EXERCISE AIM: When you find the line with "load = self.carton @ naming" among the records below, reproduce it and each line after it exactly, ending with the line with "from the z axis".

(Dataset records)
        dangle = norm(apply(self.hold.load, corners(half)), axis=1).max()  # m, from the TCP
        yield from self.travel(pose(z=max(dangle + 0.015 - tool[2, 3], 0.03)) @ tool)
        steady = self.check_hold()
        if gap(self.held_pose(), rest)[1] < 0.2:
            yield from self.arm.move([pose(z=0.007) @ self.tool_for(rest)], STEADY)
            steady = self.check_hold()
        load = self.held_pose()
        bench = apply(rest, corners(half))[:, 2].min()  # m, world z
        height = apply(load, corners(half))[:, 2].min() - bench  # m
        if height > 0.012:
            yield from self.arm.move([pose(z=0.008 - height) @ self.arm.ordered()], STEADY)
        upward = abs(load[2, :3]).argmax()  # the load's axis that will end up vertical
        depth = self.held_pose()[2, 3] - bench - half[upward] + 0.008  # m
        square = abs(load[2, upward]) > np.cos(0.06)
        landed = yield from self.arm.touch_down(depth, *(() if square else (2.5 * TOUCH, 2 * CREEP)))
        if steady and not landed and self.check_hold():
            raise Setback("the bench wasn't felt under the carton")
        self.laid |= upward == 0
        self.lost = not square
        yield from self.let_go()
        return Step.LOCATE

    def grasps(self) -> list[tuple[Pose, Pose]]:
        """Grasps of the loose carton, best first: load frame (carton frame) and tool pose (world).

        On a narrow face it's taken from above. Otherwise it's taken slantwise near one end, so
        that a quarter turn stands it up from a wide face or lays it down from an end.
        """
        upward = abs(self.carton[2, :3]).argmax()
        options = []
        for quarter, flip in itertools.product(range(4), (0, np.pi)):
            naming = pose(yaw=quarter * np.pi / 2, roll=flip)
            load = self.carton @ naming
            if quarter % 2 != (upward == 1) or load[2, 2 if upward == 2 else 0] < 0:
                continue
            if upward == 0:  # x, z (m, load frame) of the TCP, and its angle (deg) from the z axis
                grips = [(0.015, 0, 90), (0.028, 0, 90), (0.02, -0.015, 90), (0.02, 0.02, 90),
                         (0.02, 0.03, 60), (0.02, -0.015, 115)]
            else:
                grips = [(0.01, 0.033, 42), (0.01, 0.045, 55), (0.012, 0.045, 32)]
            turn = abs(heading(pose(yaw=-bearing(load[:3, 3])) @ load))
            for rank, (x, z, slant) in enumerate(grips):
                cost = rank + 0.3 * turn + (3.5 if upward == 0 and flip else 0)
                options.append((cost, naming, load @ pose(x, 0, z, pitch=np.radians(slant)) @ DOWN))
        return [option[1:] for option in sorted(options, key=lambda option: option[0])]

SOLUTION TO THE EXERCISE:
            load = self.carton @ naming
            if quarter % 2 != (upward == 1) or load[2, 2 if upward == 2 else 0] < 0:
                continue
            if upward == 0:  # x, z (m, load frame) of the TCP, and its angle (deg) from the z axis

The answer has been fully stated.